We first should observe the following fact:Let $\varphi=(\varphi^1,...,\varphi^n)$ be a holomorphic map $U\rightarrow\mathbb C^n$ of some connected open neighbourhood $U\subset\mathbb C^n$of the origin,such that $\varphi ^n(z_1,...,z_{n-1},0)=0$ for all $(z_1,...,z_{n-1},0)\in U$.Then using identify theorem,we have $\varphi ^n(z)=z_n\cdot h(z_1,...,z_n)$,where $h(z_1,...,z_n)$ is a power series in $z_1,...,z_n$.Hence,

$$\frac {\partial\varphi^n} {\partial z_k} (z_1,...,z_{n-1},0)=\begin{cases} 0&\mbox{for } k\mbox { $=1,...,n-1$}\\h(z_1,...,z_{n-1},0) &\mbox{for }k=n \end{cases} $$

Now,let us apply this to our situation. We may fix local coordinates $\varphi _i:U_i\cong\varphi_{i}(U_i)\subset\mathbb C^n$,such that $\varphi_{i}(U_i\cap V)= \left\{\ (z_1,...,z_n)\in\varphi_i(U_i)\, |\,z_n=0 \right\}$.Since $V$ is defined by $f_i$ on $U_i$,we get $f_i=\varphi_i^{n}$.

Also,it is easy to verify that the transition maps $\varphi_{ij}:\varphi_j(U_i\cap U_j)\cong\varphi_i(U_i\cap\ U_j)$ have the above property!

So,on $V\cap\ U_i\cap\ U_j$,$$df_i(x)=d(\varphi_{ij}\circ\varphi_j)^n(x)=\frac {\partial\varphi_{ij}^{n}} {\partial z_n}dz_n\circ \varphi_j(x)=h(z_1,...,z_{n-1},0)dz_n\circ \varphi_j(x)$$ is a section of $\mathcal N_V^*$, we have $f_i/f_j=f _{ij}$,so $df_i=f_{ij}df_j+f_{j}df_{ij}=f_{ij}df_j$.Using cocycle condition,we can solve this problem.

Answer 4

Here is yet another way to look at this.

Since $df_i = f_{ij} df_j$ on $V\cap U_i\cap U_j$, we have that $f_i^{-1} df_i = f_j^{-1} df_j$ on $V\cap U_i\cap U_j$. This equality allows us to build a global meromorphic section of $N_V^*$, say $s: V\to \mathcal{M}\otimes_{\mathcal{O}} N_V^*$ with $s|_{V\cap U_i}=f_i^{-1}df_i$.

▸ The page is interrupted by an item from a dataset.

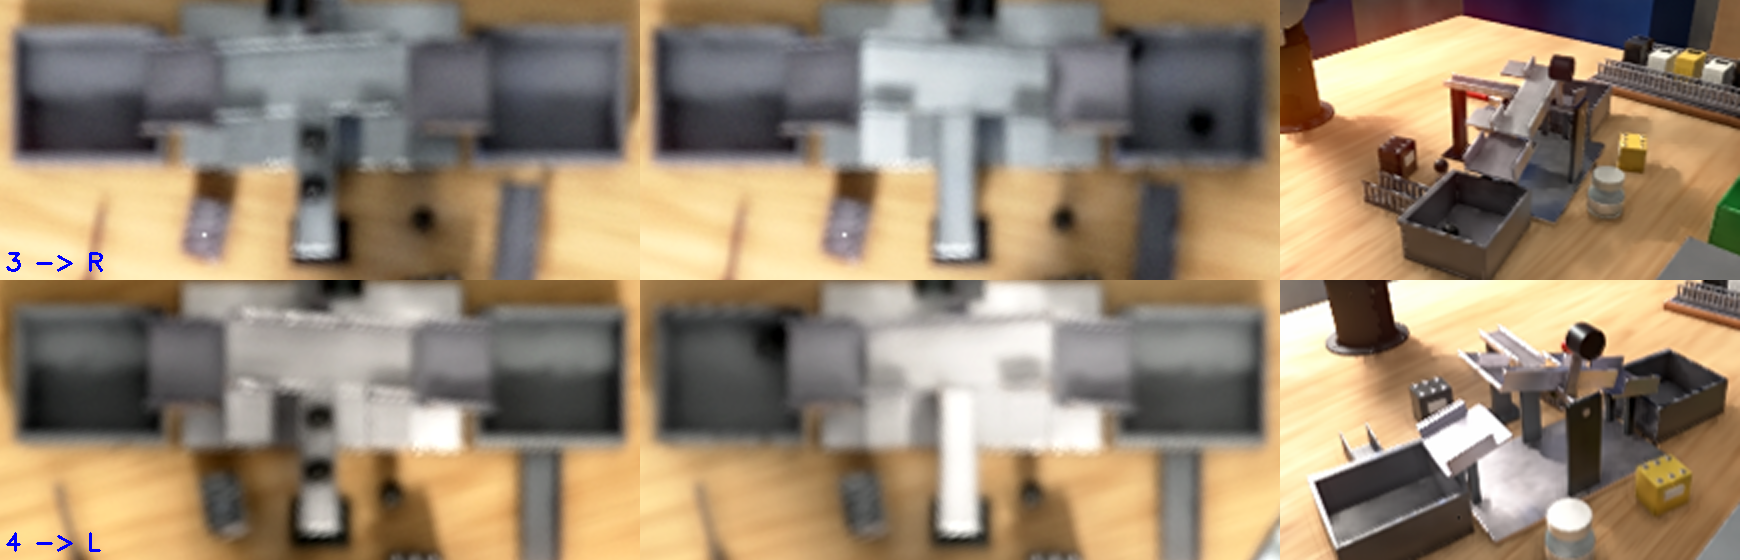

Now, the defining functions $\{f_i,U_i\}$ of $V$ are holomorphic and trivially respect the cocycle condition $f_i=f_{ij}f_j$ on $U_i\cap U_j$ so they induce a global section of $[V]$ in $M$. Call it $f : M\to [V]$. Note that $f|_V$ is a global section of $[V]|_V$. Also, recall that the way the section is induced is by composing each $f_i$ with the inverse of the trivialization on $U_i$, say $\phi_i^{-1}$, so that $f|_{U_i} = \phi_i^{-1} f_i$

We combine the sections $s$ and $f|_V$ into a meromorphic section of $N_V^* \otimes [V]|_V$ by tensoring : $s\otimes_{\mathcal{O}}f|_V$. The claim is that the section is holomorphic and non-vanishing. This should be clear as on each patch $U_i$, we have $s\otimes_{\mathcal{O}}f|_V = f_i^{-1}df_i \otimes_{\mathcal{O}} \phi^{-1}_if_i = df_i\otimes_\mathcal{O} \phi_{i}^{-1}$ (Since $f_i$ is holomorphic and $\phi_i$ is $\mathbb{C}$-linear on each fiber). Finally, $\phi_i^{-1}$ is non-vanishing (since it's invertible) and holomorphic.

So we have found a global section of $N_V^* \otimes [V]|_V$ that is both holomorphic and non-vanishing, implying that it must be the trivial bundle.